India is aggressively pushing for electric vehicle (EV) adoption, aiming for 30% EV penetration by 2030. Simultaneously, the government is re-negotiating and signing Free Trade Agreements (FTAs) to strengthen global trade. Aligning these two strategies—green mobility and trade liberalization—could supercharge India’s EV sector growth.

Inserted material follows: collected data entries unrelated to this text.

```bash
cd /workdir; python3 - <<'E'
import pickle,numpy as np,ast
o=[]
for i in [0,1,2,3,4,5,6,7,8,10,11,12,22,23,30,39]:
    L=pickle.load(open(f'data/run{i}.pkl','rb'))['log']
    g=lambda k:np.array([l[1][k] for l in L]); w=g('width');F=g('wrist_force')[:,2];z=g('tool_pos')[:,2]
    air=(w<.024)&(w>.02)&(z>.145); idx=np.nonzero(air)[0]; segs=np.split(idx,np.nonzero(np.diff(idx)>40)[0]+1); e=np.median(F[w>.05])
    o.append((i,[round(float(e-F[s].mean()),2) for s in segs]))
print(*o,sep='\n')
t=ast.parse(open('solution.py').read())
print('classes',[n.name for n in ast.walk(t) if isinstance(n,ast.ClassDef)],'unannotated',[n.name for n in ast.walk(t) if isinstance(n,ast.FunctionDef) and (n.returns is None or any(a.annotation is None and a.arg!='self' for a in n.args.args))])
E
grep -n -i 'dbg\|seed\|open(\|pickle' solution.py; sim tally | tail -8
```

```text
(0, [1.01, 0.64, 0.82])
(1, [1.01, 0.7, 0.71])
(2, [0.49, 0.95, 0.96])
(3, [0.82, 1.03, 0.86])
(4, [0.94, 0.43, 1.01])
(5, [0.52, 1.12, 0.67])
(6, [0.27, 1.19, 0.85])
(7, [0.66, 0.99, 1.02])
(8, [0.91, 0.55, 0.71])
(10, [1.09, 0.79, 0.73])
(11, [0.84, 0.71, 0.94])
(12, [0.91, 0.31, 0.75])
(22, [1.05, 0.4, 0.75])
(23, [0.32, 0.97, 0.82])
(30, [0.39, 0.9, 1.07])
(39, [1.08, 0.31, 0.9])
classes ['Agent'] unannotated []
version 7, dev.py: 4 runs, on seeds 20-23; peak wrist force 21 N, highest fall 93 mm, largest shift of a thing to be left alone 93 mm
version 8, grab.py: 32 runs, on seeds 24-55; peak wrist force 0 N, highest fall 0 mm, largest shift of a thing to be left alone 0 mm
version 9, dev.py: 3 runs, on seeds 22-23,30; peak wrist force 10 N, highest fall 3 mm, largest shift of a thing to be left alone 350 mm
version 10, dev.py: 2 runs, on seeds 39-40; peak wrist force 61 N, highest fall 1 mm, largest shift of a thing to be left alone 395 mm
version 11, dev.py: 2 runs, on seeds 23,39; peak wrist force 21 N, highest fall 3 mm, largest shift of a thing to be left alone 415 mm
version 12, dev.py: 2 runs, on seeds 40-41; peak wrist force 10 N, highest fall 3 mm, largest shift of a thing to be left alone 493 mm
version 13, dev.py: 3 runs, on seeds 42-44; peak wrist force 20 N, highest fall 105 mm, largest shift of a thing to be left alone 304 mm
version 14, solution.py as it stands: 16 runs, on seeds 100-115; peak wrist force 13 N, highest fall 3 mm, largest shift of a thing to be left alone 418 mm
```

1. India’s EV Landscape: A Snapshot
India sold over 1.3 million EVs in FY2025, led by two-wheelers and three-wheelers. The push includes:
- PLI schemes for advanced chemistry cells (₹18,100 crore)
- State EV policies
- FAME II subsidies
Yet, high battery costs (imported), limited global supply chain access, and tariff barriers challenge scalability.
2. What Are Free Trade Agreements (FTAs)?
FTAs are deals between countries to reduce or eliminate tariffs, import quotas, and preferences. India is actively engaging with:
- EU (under India-EU Trade & Investment Agreement)
- UK (India-UK FTA)
- Australia (ECTA signed)
- UAE, Japan, and ASEAN nations
These agreements impact how cost-effective and globally competitive EV components and finished products are.
3. Why FTAs Matter for EV Growth
India still imports over 60% of its EV components, particularly:
- Lithium-ion battery cells
- Power electronics (IGBTs, controllers)
- Electric drive motors
Reducing tariffs through FTAs on these imports could cut EV prices by 8–12%, making them more attractive to Indian consumers and boosting OEM margins.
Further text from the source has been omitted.